Which operator (+ vs +=) should be used for performance? (In-place Vs not-in-place)

Question

Let's say I have this two snippet of code in python :

1 --------------------------
import numpy as np
x = np.array([1,2,3,4])
y = x
x = x + np.array([1,1,1,1])
print y

2 --------------------------
import numpy as np
x = np.array([1,2,3,4])
y = x
x += np.array([1,1,1,1])
print y

I thought the result of y will be the same in both examples since y point out to x and x become (2,3,4,5), BUT it wasn't

The results were (1,2,3,4) for 1 and (2,3,4,5) for 2.

After some research I find out that in first example

#-First example---------------------------------------
x = np.array([1,2,3,4]) # create x --> [1,2,3,4] 
y = x                   # made y point to x
# unril now we have x --> [1,2,3,4]
#                          |
#                          y
x = x + np.array([1,1,1,1]) 
# however this operation **create a new array** [2,3,4,5] 
# and made x point to it instead of the first one
# so we have y --> [1,2,3,4] and x --> [2,3,4,5]

#-Second example--------------------------------------
x = np.array([1,2,3,4]) # create x --> [1,2,3,4] 
y = x                   # made y point to x
# unril now the same x --> [1,2,3,4]
#                            |
#                            y
x += np.array([1,1,1,1])
# this operation **Modify the existing array**
# so the result will be
# unril now the same x --> [2,3,4,5]
#                            |
#                            y

You can find out more about this behaviors (not only for this example) in this link In-place algorithm

My question is : Being aware of this behavior why should I use in-place algorithm in term of performance? (time of excution faster? less memory alocation?..)

EDIT : Clarification

The example of (+, =+) was just to explain simply the in-place algorithm to the one who don't know.. but the question was in general the use of in-place algorithm not only in this case..
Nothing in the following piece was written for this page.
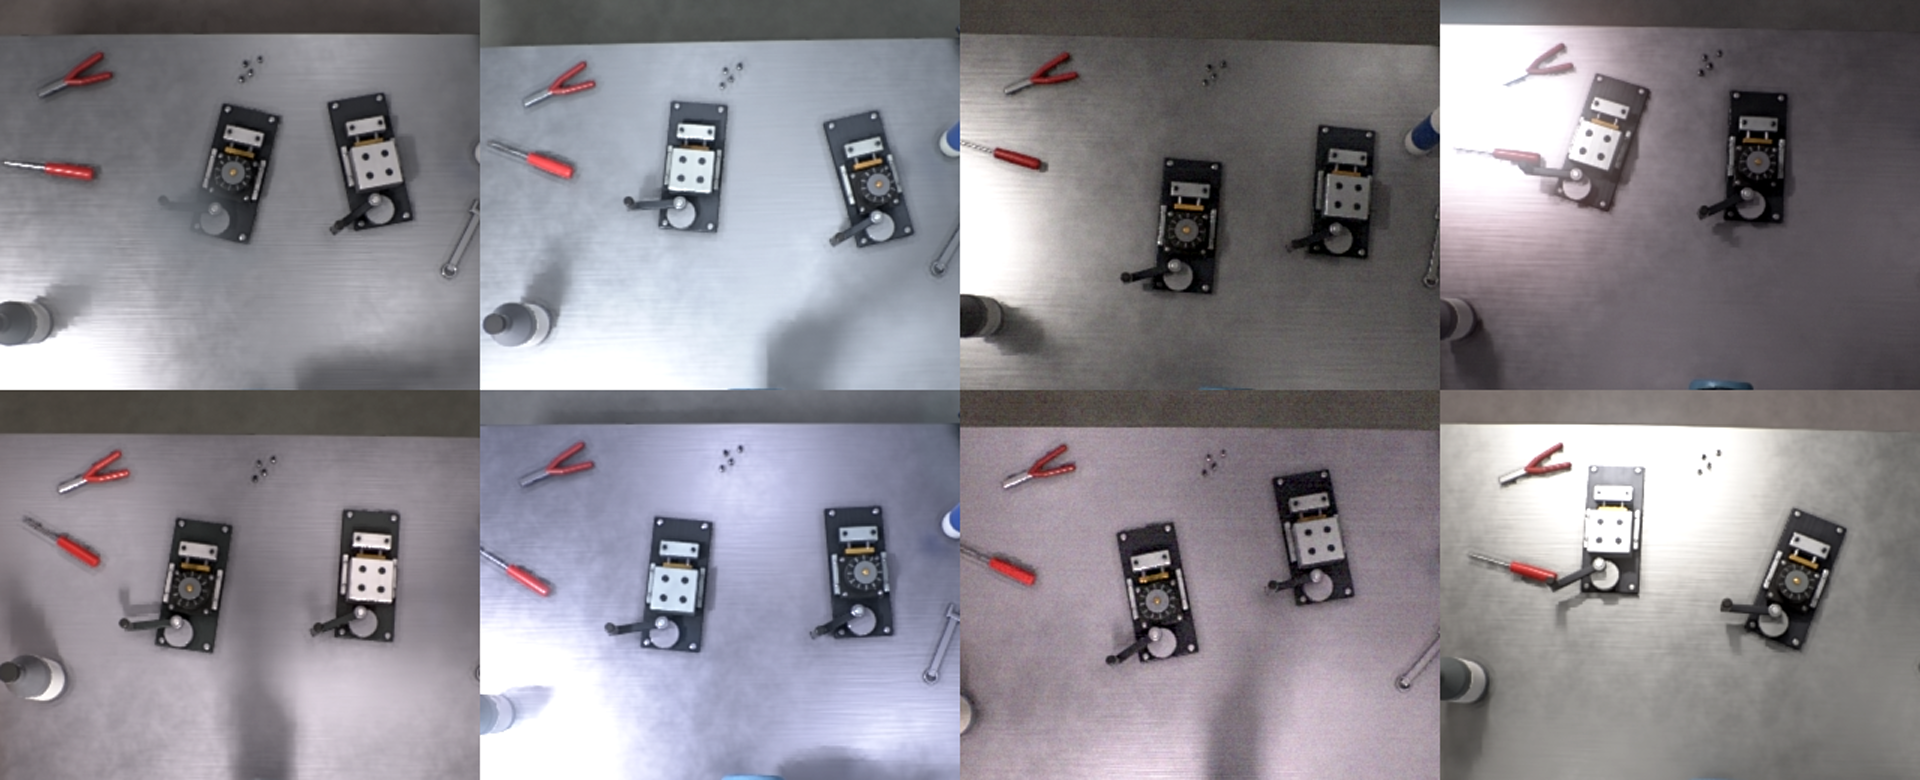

As another more complex example: loading a CSV file (just 10 Million rows) in a variable then sorting the result, is the idea of in-place algorithm is to produce an output in the same memory space that contains the input by successively transforming that data until the output is produced? - This avoids the need to use twice the storage - one area for the input and an equal-sized area for the output ( Using the minimum amount of RAM, hard disk ... )

Answer 1

x = x + 1 vs x += 1

Performance

It seems that you understand the semantical difference between x += 1 and x = x + 1.
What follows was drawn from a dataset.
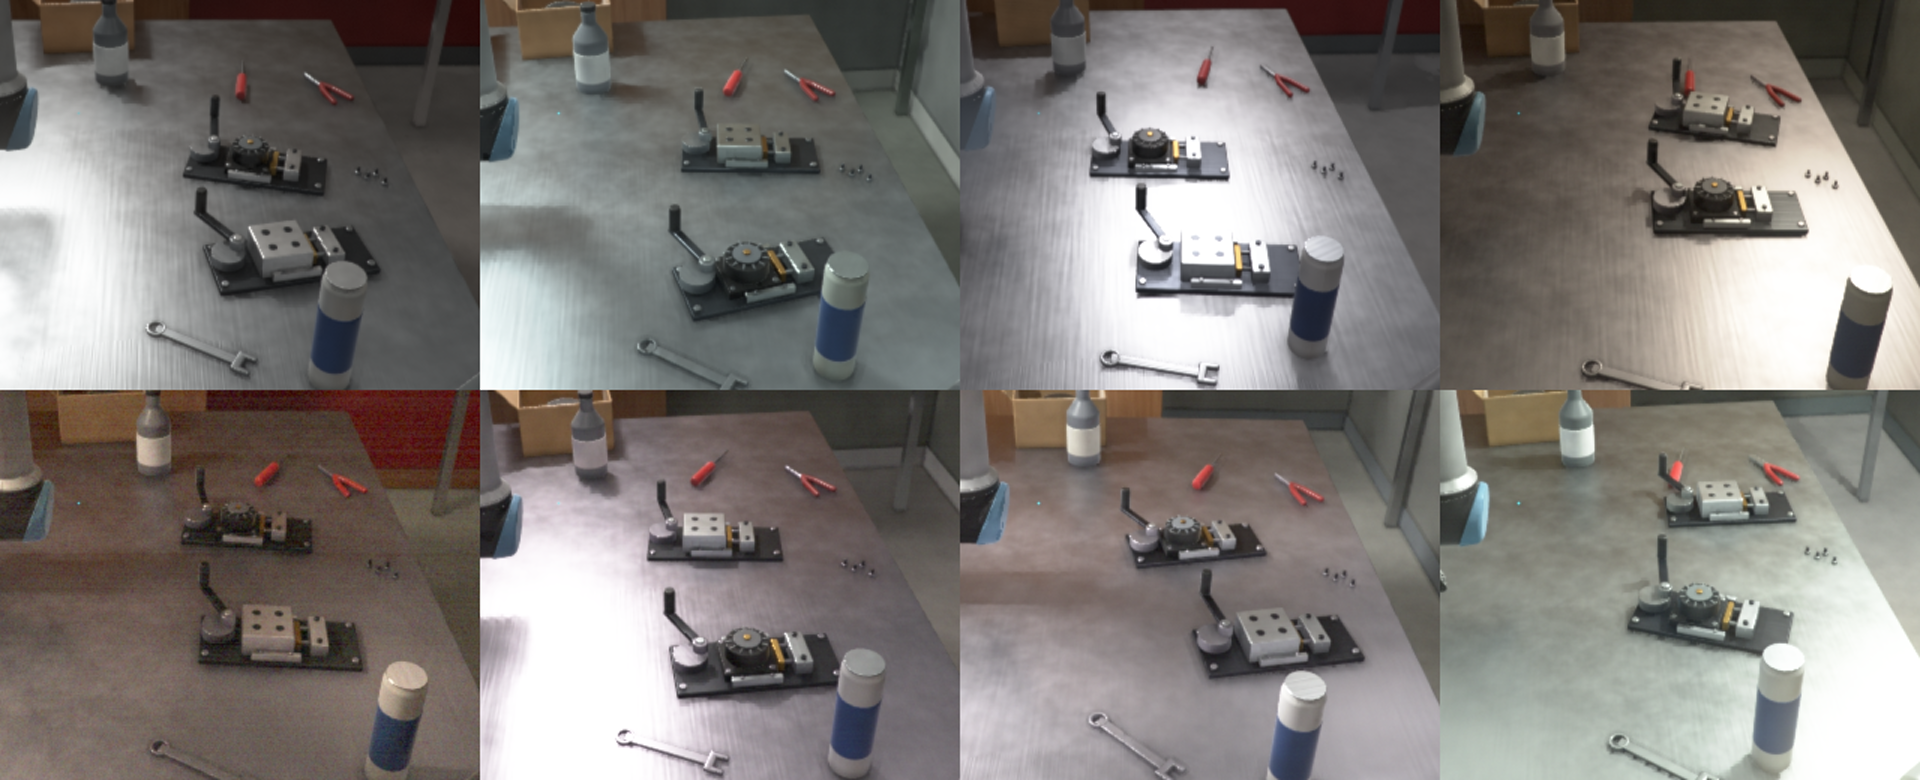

For benchmarking, you can use timeit in IPython.

After defining those functions:

import numpy as np
def in_place(n):
    x = np.arange(n)
    x += 1

def not_in_place(n):
    x = np.arange(n)
    x = x + 1

def in_place_no_broadcast(n):
    x = np.arange(n)
    x += np.ones(n, dtype=np.int)

You can simply use the %timeit syntax to compare performances:

%timeit in_place(10**7)
20.3 ms ± 81.4 µs per loop (mean ± std. dev. of 7 runs, 10 loops each)

%timeit not_in_place(10**7)
30.4 ms ± 253 µs per loop (mean ± std. dev. of 7 runs, 10 loops each)

%timeit in_place_no_broadcast(10**7)
35.4 ms ± 101 µs per loop (mean ± std. dev. of 7 runs, 10 loops each)

not_in_place is 50% slower than in_place.

Note that broadcasting also makes a huge difference : numpy understands x += 1 as adding a 1 to every single element of x, without having to create yet another array.

Warning

in_place should be the preferred function: it's faster and uses less memory. You might run into bugs if you use and mutate this object at different places in your code, though. The typical example would be :

x = np.arange(5)
y = [x, x]
y[0][0] = 10
y
# [array([10,  1,  2,  3,  4]), array([10,  1,  2,  3,  4])]

Sorting

Your understanding of the advantages of in-place sorting is correct. It can make a huge difference in memory requirements when sorting large data sets.

There are other desirable features for a sorting algorithm (stable, acceptable worst-case complexity, ...) and it looks like the standard Python algorithm (Timsort) has many of them.

Timsort is an hybrid algorithm. Some parts of it are in-place and some require extra memory. It will never use more than n/2 though.